I went out by myself with my thoughts into the night.It was a chilling night, and rare spots of rain were falling.I glanced over my shoulder at the lit windows of the Lords.I walked, I remember, westward, and presently came to the Grosvenar Embankment and followed it, watching the glittering black rush of the river and the dark, dimly lit barges round which the water swirled.Across the river was the hunched sky-line of Doulton's potteries, and a kiln flared redly.Dimly luminous trams were gliding amidst a dotted line of lamps, and two little trains crawled into Waterloo station.

Mysterious black figures came by me and were suddenly changed to the commonplace at the touch of the nearer lamps.It was a big confused world, I felt, for a man to lay his hands upon.

I remember I crossed Vauxhall Bridge and stood for a time watching the huge black shapes in the darkness under the gas-works.A shoal of coal barges lay indistinctly on the darkly shining mud and water below, and a colossal crane was perpetually hauling up coal into mysterious blacknesses above, and dropping the empty clutch back to the barges.Just one or two minute black featureless figures of men toiled amidst these monster shapes.They did not seem to be controlling them but only moving about among them.These gas-works have a big chimney that belches a lurid flame into the night, a livid shivering bluish flame, shot with strange crimson streaks....

On the other side of Lambeth Bridge broad stairs go down to the lapping water of the river; the lower steps are luminous under the lamps and one treads unwarned into thick soft Thames mud.They seem to be purely architectural steps, they lead nowhere, they have an air of absolute indifference to mortal ends.

Those shapes and large inhuman places--for all of mankind that one sees at night about Lambeth is minute and pitiful beside the industrial monsters that snort and toil there--mix up inextricably with my memories of my first days as a legislator.Black figures drift by me, heavy vans clatter, a newspaper rough tears by on a motor bicycle, and presently, on the Albert Embankment, every seat has its one or two outcasts huddled together and slumbering.

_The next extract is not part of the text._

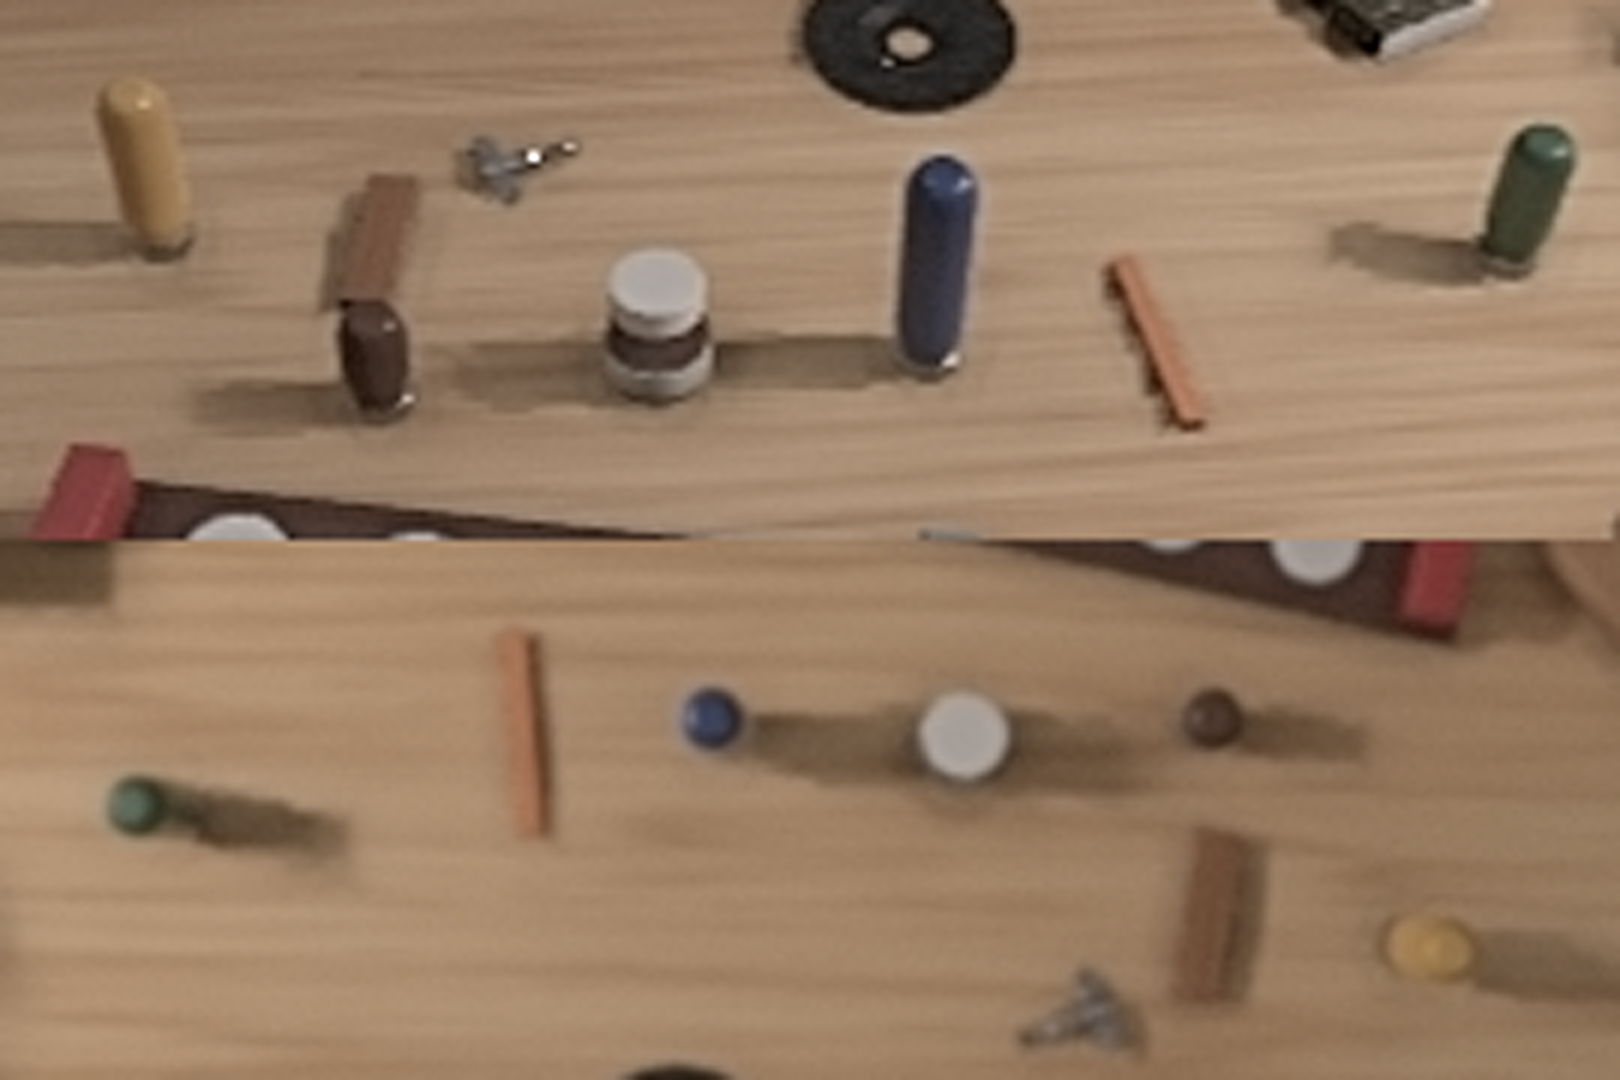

"These things come, these things go," a whispering voice urged upon me, "as once those vast unmeaning Saurians whose bones encumber museums came and went rejoicing noisily in fruitless lives."...

Fruitless lives!--was that the truth of it all?...

Later I stood within sight of the Houses of Parliament in front of the colonnades of St Thomas's Hospital.I leant on the parapet close by a lamp-stand of twisted dolphins--and I prayed!

I remember the swirl of the tide upon the water, and how a string of barges presently came swinging and bumping round as high-water turned to ebb.That sudden change of position and my brief perplexity at it, sticks like a paper pin through the substance of my thoughts.It was then I was moved to prayer.I prayed that night that life might not be in vain, that in particular I might not live in vain.I prayed for strength and faith, that the monstrous blundering forces in life might not overwhelm me, might not beat me back to futility and a meaningless acquiescence in existent things.

I knew myself for the weakling I was, I knew that nevertheless it was set for me to make such order as I could out of these disorders, and my task cowed me, gave me at the thought of it a sense of yielding feebleness.

"Break me, O God," I prayed at last, "disgrace me, torment me, destroy me as you will, but save me from self-complacency and little interests and little successes and the life that passes like the shadow of a dream."